On separable permutations and three other pairs in the Schr\"oder class

TL;DR

This paper analyzes positional statistics in four pattern-avoiding permutation classes related to Schr"oder numbers, deriving explicit generating functions and revealing connections to known combinatorial arrays.

Contribution

It introduces a unified approach using structural decompositions and the kernel method to derive explicit formulas for positional statistics in these classes, providing new insights and proofs.

Findings

Explicit multivariate generating functions for each class

Alternative proofs that classes are counted by Schr"oder numbers

Connections to binomial coefficients and Kreweras' sequences

Abstract

We study positional statistics for four families of pattern-avoiding permutations counted by the large Schr\"oder numbers. Specifically, we focus on the pairs of patterns {2413,3142} (separable permutations), {1324,1423}, {1423,2413}, and {1324,2134}. For each class, we derive multivariate generating functions that track the relative positions of specific entries.
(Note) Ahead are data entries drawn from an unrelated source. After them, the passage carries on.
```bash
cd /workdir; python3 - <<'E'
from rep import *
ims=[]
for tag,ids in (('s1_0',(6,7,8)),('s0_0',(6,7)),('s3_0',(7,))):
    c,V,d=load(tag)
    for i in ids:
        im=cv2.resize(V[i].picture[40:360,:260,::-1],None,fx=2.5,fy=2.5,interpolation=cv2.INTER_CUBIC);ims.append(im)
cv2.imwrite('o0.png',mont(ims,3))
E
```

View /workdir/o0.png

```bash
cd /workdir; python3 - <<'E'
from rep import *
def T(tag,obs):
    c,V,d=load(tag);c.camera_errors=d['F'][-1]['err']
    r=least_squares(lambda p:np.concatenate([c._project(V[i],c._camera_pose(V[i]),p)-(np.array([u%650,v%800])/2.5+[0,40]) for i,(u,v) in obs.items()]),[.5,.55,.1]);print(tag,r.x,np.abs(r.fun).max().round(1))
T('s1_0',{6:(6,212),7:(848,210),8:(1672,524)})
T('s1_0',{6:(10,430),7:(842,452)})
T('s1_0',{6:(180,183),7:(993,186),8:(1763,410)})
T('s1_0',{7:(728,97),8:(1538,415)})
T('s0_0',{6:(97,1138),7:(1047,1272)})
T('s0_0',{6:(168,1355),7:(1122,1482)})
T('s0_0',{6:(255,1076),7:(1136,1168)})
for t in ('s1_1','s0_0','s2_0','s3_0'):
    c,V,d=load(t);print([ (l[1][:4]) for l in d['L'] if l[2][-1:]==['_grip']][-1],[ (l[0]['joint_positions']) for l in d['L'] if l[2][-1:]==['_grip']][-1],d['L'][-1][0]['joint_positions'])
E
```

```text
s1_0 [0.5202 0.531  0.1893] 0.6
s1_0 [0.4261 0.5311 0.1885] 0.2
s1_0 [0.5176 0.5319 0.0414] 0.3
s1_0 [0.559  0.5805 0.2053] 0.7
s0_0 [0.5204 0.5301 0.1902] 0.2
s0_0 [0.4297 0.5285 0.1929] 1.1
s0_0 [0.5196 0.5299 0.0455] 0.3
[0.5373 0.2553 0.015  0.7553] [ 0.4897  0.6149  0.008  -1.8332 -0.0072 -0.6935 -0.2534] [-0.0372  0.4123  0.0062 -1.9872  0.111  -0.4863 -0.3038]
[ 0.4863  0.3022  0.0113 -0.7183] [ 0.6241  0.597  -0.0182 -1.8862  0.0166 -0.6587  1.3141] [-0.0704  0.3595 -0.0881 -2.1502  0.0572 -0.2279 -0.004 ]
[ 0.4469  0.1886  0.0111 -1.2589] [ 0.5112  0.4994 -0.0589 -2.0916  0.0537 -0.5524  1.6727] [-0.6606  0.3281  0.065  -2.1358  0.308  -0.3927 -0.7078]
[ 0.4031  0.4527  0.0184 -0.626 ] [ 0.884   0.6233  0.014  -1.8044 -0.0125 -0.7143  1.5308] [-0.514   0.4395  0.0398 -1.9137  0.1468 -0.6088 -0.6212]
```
Our approach combines structural decompositions with the kernel method to obtain explicit formulas involving the generating function for the Schr\"oder numbers. As a byproduct, we obtain alternative proofs that each of these classes is enumerated by the Schr\"oder numbers. We also identify several known triangular arrays arising from our positional refinements, including connections to the central binomial coefficients and sequences appearing in the work of Kreweras on covering hierarchies.